My son went to bed at 8:14pm. My wife will be home at 9:30pm. That gives me 1 hour and 16 minutes to be productive. Now what?
Well, I really really really want to:
– Write a couple blog posts for the week.
– Keep working on the new IGotNewsForYou site (to be launched soon)
– Catch up on my blog reading.
– Finally get going on that technical document I was supposed to write last week.
– Email the guys at the office about tomorrow (I won’t be in, they need instructions).
– Catch up on my email, responding to a few people.
– Respond to David Seah who wrote a great follow-up post about ideas in response to my argument that ideas are NOT worthless (in which I link to one of his past articles saying that ideas are worthless.)
All of this has been swimming through my head all weekend, and I’ve had very little time to do any work. Weekends are meant for fun anyway, but when I have to take a day off the following week it sets me into a bit of a panic.
So, that’s my rough sketch of a to-do list. Super. But what really goes through my head is something like this:
“Wow, I’m exhausted. Chasing the kid around all day has worn me out.”
“I haven’t been able to follow the NHL’s free agency craziness, which started yesterday.”
“That couch looks COMFY.”
The brain pipes up, “Ben. Focus.” Right, sorry brain…but…
“I should check my email one more time.” Done. Nothing to report.
“Is that my stomach rumbling? I wonder if there are any cookies left?” Yes, there are. Grab a couple.
“I wonder how my blog traffic is doing?” Eh. Comme ci comme ca.
Crap, it’s 8:25pm, what have I done so far? Oh oh.
The above tale is a common one for anyone that has a busy life, particularly a life that involves a LOT of activity outside work. If you constantly work, including weekends, then you’re used to staying focused on that, but when you’ve got a young kid (almost 2!) and a wife who is working late, and a day off the next day to take care of the kid (who’s daycare is closed), and you’re STILL cleaning your damn house constantly cause no one has bought it yet…well, you’re distracted, extremely busy and time becomes an impossible commodity.
And when you finally get an hour or two alone to get some actual work done, you falter – distracted by everything around you, but more importantly, panicked by trying to squish 50,000 tasks into 50 seconds.
Now there’s no question: there’s a ton of ways to get organized and stay organized. There are entire concepts (like Getting Things Done) designed to help you be more productive. But you still can’t force-feed productivity.
Sometimes the best thing to do is “give up,” and do something other than those “productive tasks.” In fact, taking a bit of time out for yourself will
help you be more productive in the long run.
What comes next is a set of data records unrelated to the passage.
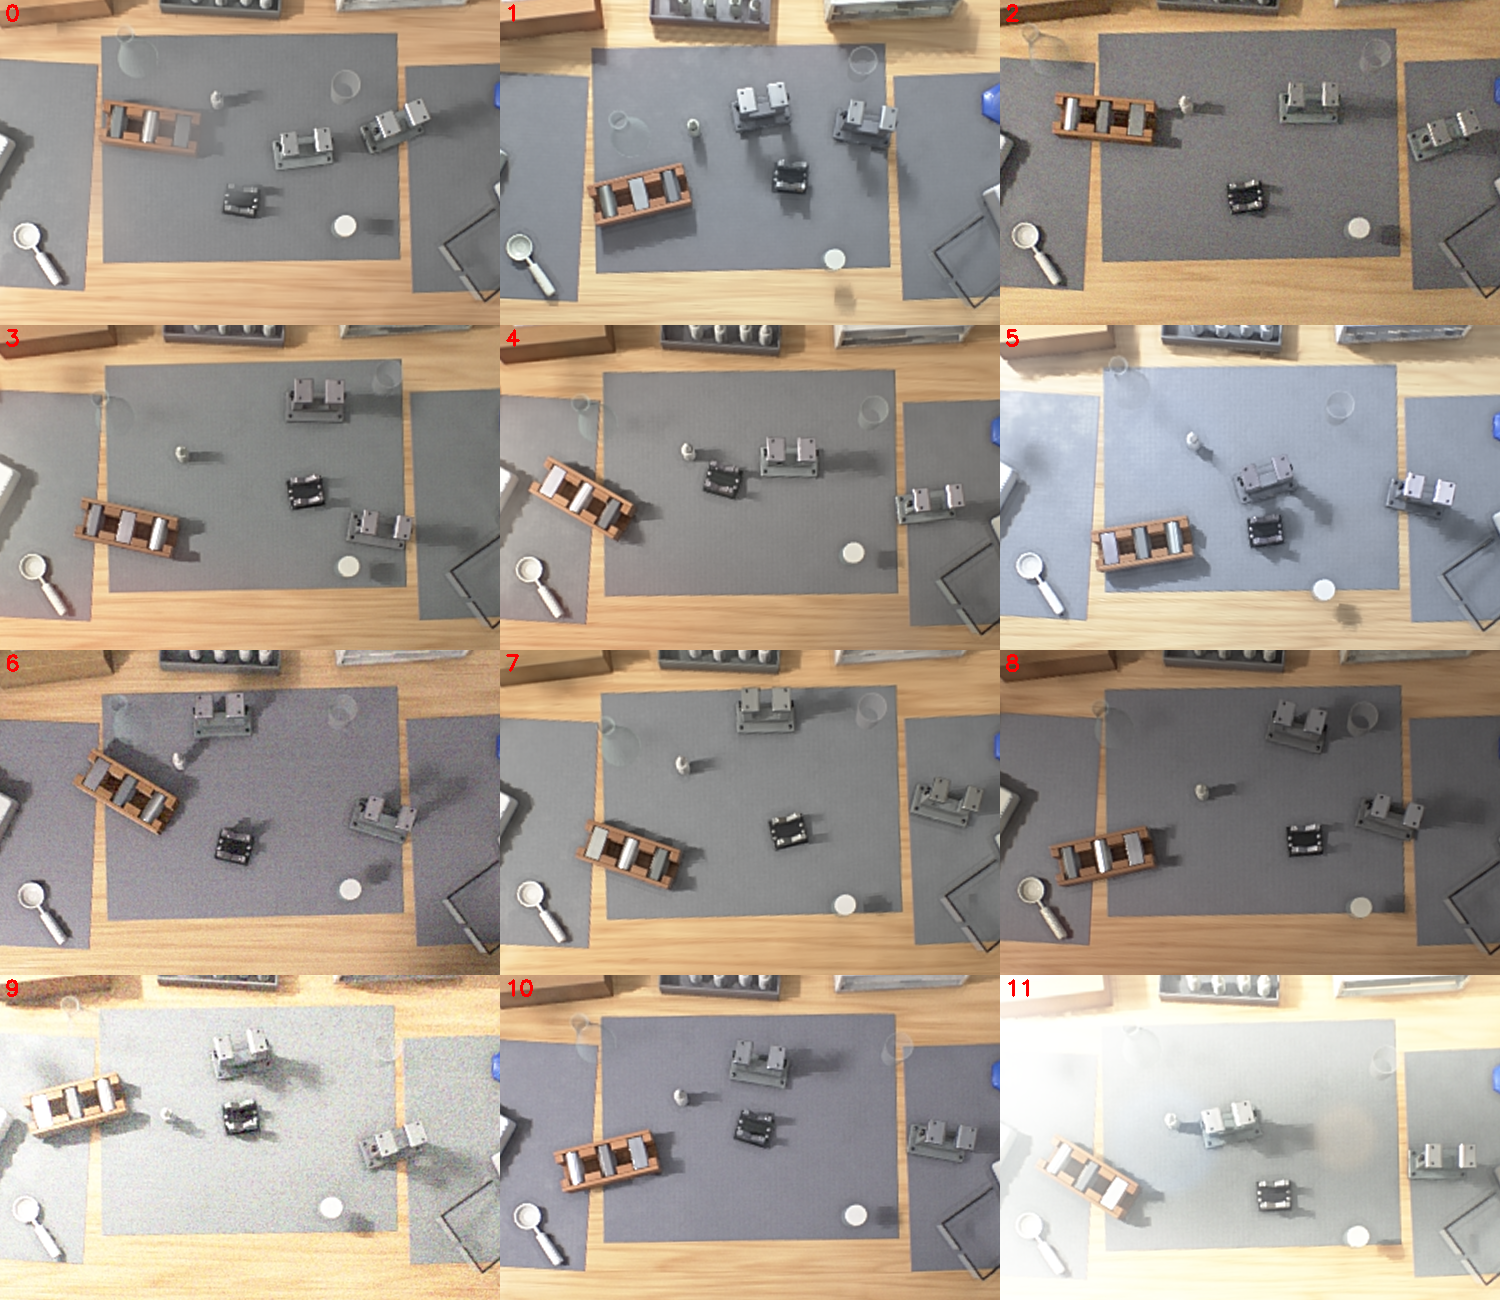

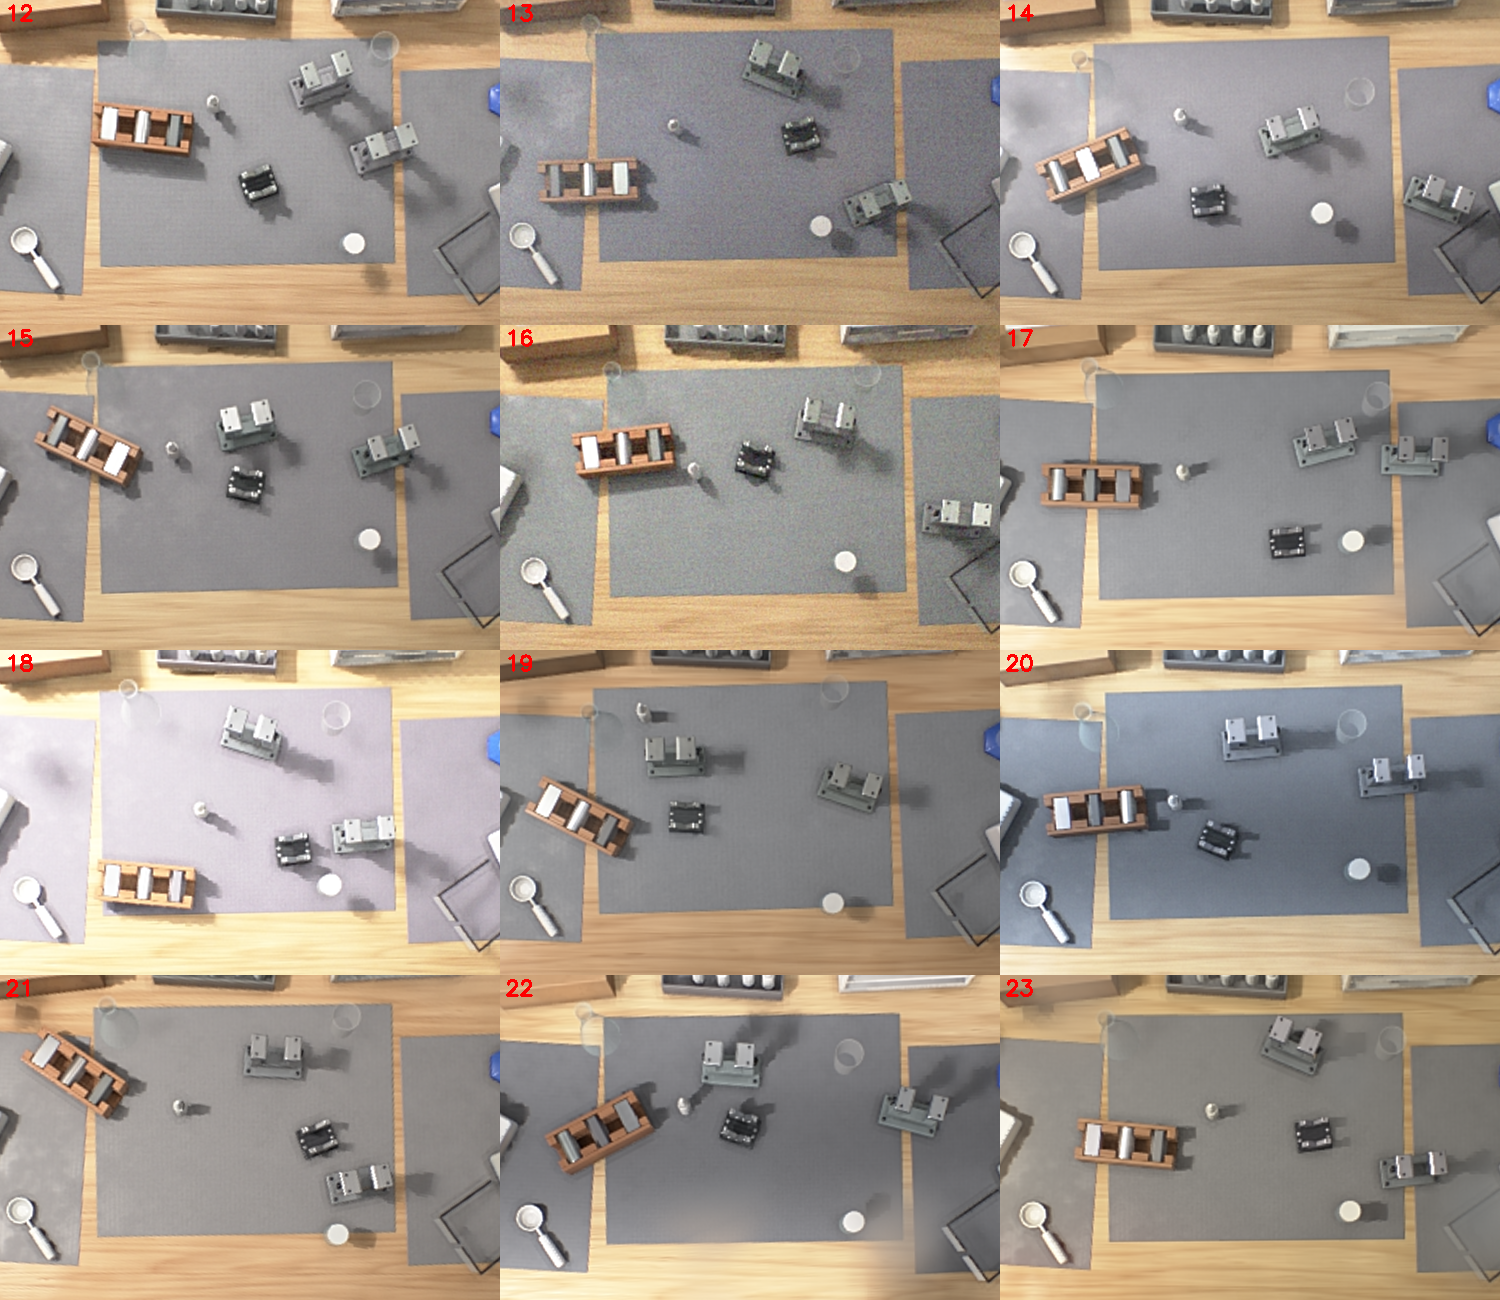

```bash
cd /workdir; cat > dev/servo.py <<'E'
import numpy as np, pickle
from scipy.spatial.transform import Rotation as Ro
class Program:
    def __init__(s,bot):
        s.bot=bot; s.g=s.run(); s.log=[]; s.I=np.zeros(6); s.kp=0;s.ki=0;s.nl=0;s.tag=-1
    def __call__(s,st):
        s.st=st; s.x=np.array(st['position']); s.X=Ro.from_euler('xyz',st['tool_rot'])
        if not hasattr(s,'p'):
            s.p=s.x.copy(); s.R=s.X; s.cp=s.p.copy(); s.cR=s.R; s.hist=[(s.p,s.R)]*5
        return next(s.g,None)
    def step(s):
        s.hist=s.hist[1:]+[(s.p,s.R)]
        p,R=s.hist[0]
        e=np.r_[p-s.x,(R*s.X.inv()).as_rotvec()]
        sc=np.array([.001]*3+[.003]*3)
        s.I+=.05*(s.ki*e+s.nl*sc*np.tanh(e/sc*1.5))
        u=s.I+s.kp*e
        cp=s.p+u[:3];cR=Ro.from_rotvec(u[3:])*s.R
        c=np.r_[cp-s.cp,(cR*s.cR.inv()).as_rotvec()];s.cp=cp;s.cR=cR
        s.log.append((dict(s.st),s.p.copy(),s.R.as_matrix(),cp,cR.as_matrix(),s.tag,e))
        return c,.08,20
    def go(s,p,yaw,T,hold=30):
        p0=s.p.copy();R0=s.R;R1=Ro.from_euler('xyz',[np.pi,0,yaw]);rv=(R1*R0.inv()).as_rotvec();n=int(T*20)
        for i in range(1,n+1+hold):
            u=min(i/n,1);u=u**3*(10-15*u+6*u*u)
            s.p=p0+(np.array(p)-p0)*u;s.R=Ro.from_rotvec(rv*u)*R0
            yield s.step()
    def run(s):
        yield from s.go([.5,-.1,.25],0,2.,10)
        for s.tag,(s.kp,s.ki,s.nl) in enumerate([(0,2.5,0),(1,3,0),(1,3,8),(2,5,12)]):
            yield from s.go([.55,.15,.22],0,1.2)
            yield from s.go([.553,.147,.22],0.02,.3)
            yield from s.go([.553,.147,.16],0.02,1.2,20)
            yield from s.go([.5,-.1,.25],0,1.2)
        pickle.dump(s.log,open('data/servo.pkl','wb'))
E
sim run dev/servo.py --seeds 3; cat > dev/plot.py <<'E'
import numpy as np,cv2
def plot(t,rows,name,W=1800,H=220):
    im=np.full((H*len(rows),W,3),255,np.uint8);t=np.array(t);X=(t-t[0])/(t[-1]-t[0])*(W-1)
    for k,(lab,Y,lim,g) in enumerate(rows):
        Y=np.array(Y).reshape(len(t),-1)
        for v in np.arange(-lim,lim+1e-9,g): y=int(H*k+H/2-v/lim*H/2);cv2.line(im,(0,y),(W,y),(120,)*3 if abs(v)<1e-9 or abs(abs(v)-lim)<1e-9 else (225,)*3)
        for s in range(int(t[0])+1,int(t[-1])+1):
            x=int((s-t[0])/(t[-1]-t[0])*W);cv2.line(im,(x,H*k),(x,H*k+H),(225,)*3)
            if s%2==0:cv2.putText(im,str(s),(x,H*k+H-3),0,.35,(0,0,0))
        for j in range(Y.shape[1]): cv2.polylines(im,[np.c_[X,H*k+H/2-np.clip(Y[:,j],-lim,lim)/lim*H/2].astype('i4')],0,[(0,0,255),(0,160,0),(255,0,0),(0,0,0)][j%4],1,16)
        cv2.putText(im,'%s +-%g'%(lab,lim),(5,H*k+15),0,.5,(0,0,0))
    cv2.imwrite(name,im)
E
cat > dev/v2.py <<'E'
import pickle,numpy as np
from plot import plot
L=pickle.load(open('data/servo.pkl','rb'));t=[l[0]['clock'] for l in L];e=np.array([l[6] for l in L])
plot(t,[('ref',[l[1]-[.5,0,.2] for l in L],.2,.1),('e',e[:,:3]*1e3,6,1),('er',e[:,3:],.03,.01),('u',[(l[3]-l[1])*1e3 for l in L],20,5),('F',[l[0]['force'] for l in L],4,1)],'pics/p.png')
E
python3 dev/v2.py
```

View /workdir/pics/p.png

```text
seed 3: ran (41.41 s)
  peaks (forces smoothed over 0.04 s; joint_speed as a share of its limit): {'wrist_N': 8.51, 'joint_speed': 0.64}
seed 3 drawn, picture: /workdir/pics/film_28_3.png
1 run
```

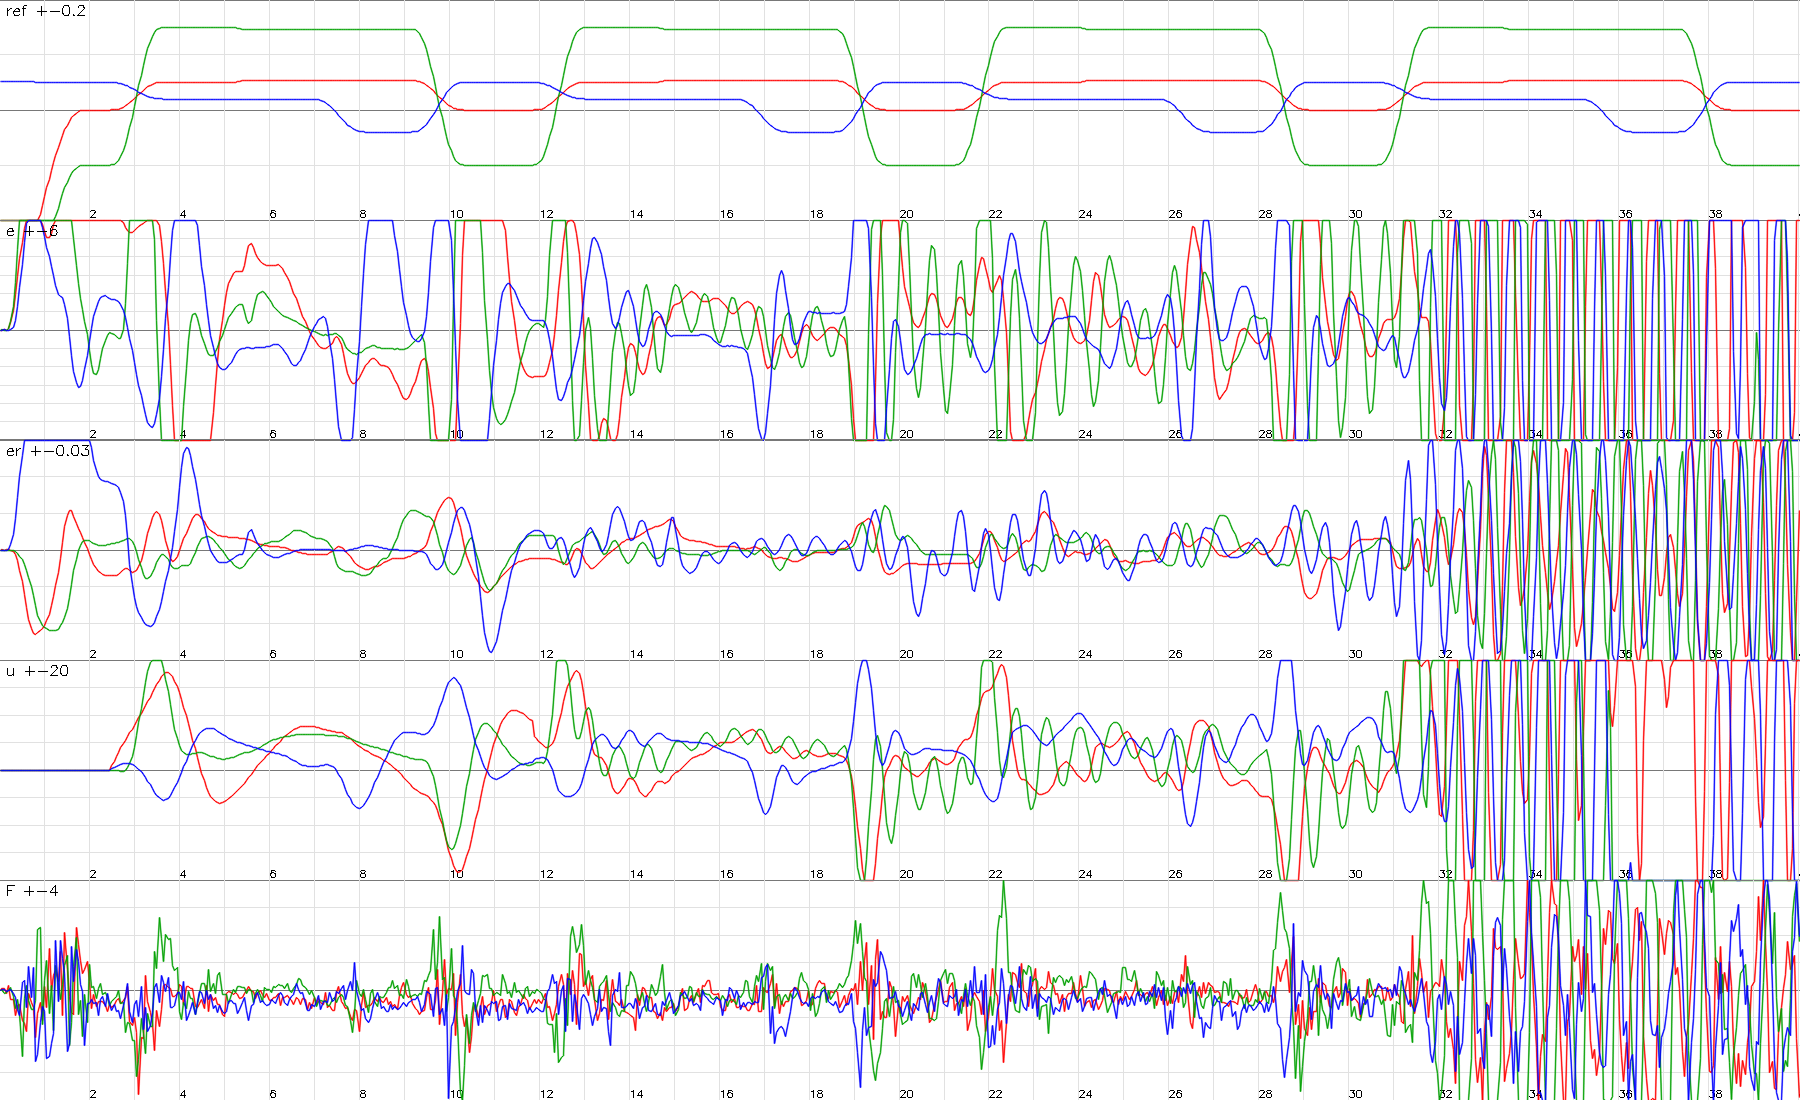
Step out, go do something fun, relaxing and/or mindless; your to-do list is still percolating and prioritizing in your brain (which is a great multi-tasker even if you don’t realize it.) Come back to the task-at-hand a bit more refreshed and ready to take charge. And even if you don’t get back to that to-do list right away and take a more significant time “off” you’ll thank yourself for it.